Terry dikatakan telah berdebat dengan Mourinho mengenai keputusan pelatih itu untuk menanyakan staf medisnya mengapa bek Inggris itu bermain demikian buruk di musim ini.

Abramovich sangat tidak senang dengan kegagalan Mourinho untuk membuat Andriy Shevchenko melakukan penampilan terbaiknya dan timnya kurang menyuguhkan permainan menghibur.

Jadi, saat berita tentang perdebatan Terry dengan Mourinho sampai ke Abramovich dan para direktur Chelsea, hal itu mereka anggap sebagai pertarungan terakhir.

Avram Grant, orang Israel yang mempunyai hubungan erat dengan Abramovich, telah menggantikan Mourinho, tetapi Mourinho tidak peduli dengan pernyataan-pernyataan bahwa Grant membantu mempercepat kepergiannya dengan memberi penjelasan yang menentangnya kepada Abramovich.

"Saya tidak peduli bila saya ditohok dari belakang. Saya tidak peduli bila hal itu benar," kata Mourinho.

"Saya tidak ingin menghabiskan waktu dan energi saya untuk membicarakan hal itu.
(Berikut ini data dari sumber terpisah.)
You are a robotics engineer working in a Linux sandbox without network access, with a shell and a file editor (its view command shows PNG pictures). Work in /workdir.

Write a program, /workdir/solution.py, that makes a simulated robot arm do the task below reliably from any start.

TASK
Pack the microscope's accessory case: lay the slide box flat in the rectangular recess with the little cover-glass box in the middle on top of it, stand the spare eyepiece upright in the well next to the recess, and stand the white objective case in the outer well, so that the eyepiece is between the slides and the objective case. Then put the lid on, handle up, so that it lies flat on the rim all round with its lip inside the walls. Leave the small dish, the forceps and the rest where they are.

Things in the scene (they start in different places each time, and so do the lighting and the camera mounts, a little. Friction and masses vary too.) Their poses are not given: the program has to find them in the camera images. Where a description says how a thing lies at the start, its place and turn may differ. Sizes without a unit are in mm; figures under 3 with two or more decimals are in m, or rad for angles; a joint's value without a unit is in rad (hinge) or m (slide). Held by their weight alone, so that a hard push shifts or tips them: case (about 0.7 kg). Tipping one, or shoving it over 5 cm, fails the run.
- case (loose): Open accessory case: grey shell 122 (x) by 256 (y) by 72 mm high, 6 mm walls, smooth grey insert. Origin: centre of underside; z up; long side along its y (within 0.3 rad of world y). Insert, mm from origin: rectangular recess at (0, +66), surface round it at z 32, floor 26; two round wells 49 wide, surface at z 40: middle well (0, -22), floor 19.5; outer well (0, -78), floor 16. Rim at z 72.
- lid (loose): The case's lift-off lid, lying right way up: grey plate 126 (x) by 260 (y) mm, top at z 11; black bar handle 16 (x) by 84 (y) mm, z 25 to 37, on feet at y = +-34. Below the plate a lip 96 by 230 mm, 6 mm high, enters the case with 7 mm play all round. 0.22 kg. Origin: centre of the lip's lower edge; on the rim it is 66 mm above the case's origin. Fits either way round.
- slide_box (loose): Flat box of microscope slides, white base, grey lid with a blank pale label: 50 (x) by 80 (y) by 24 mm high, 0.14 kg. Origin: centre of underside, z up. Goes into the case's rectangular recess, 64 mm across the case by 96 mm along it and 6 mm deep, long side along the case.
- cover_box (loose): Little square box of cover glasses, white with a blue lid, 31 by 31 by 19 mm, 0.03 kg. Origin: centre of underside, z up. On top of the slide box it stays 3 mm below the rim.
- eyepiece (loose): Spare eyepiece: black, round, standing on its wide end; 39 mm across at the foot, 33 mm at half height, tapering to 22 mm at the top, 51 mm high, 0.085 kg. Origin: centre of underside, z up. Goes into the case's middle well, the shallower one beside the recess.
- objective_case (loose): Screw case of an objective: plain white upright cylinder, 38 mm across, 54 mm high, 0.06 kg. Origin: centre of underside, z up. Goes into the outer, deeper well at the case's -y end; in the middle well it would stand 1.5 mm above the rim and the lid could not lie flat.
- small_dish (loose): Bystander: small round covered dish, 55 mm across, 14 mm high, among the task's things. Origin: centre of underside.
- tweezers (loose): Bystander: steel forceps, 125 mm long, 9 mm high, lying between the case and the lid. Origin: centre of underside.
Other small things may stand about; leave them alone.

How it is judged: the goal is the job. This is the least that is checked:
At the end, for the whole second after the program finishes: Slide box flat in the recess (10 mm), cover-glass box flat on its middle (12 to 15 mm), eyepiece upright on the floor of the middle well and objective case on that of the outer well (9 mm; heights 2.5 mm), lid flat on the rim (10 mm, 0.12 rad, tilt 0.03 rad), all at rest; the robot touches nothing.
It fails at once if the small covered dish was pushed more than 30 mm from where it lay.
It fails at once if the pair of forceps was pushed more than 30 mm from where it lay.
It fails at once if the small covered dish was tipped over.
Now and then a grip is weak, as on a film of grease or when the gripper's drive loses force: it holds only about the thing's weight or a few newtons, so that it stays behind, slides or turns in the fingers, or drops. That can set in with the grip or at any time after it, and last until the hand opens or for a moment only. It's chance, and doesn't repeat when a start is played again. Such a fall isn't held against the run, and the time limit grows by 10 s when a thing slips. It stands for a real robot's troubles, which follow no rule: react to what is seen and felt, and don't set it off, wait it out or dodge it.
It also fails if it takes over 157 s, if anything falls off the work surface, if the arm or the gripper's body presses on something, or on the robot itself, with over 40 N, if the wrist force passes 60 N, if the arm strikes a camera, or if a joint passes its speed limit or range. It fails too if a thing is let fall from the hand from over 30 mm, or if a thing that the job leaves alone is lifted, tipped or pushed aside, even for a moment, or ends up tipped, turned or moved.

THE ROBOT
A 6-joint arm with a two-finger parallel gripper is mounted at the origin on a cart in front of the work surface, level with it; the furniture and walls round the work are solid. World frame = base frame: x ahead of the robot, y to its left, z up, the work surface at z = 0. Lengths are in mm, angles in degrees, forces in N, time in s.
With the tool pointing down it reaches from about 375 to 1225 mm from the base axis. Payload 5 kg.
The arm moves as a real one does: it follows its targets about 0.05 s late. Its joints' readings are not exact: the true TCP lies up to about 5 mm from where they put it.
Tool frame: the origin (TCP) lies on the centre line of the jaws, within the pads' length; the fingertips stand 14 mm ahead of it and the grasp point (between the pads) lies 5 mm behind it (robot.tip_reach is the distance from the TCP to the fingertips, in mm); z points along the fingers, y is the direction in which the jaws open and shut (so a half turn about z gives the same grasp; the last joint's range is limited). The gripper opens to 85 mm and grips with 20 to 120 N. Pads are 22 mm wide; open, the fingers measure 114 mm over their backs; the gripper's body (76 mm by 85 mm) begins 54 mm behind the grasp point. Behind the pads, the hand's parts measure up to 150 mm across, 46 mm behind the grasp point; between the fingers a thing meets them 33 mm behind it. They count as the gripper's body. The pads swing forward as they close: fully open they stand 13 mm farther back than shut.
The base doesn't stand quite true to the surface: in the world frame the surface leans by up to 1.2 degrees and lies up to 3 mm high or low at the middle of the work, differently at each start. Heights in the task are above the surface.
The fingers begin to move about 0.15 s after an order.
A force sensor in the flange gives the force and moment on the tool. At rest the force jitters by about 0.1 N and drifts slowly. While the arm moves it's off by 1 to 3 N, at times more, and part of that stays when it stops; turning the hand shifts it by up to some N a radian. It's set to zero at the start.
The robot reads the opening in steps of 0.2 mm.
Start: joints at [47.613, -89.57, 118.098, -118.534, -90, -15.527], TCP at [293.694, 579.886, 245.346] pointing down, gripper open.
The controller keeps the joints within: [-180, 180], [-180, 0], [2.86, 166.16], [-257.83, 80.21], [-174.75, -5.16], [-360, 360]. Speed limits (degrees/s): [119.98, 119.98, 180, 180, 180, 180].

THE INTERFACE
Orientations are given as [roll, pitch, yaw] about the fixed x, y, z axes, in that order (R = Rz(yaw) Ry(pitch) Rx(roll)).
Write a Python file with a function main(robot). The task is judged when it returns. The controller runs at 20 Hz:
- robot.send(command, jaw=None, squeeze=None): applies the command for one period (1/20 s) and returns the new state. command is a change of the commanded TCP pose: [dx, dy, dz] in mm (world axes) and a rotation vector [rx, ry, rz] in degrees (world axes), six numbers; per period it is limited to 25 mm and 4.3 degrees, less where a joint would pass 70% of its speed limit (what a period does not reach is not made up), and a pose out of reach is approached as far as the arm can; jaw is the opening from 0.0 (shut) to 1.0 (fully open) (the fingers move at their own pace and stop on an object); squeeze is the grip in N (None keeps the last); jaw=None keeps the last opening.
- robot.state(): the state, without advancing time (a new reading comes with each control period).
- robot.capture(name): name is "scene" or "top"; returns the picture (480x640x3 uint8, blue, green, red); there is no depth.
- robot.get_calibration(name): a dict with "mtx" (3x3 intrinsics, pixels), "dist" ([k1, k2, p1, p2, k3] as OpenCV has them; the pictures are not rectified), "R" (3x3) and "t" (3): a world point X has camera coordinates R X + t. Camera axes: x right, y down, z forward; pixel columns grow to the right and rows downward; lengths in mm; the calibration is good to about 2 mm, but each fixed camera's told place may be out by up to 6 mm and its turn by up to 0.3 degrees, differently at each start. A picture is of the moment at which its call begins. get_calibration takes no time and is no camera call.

Saya tidak peduli lagi dengan segala sesuatu yang terjadi di Chelsea, siapa yang mereka beli, siapa yang mereka jual, siapa manajernya."

Mourinho telah mendapat dua tawaran untuk kembali ke manajemen, termasuk dari Tottenham, dan bersikukuh bahwa ia akan segera mengambil jabatan lainnya.

Tetapi, tujuannya bukan di Liga Primer setelah Chelsea menuntut dalam suatu klausal yang mencegahnya untuk melatih di tim papan atas Inggris sampai musim mendatang, jadi tujuan mendatangnya bisa jadi Italia atau Jerman.

"Saya sudah mempunyai dua tawaran, tetapi saya tidak akan memberitahu kalian ke mana, hanya tidak ada yang saya minati," kata Mourinho.

"Saya hanya akan beristirahat karena keadaan sepak bola," katanya.

"Tidak ada seorang pun yang memecat manager di bulan September atau Oktober - bila tidak secara normal - jadi saya bersedia bila pekerjaan datang," katanya.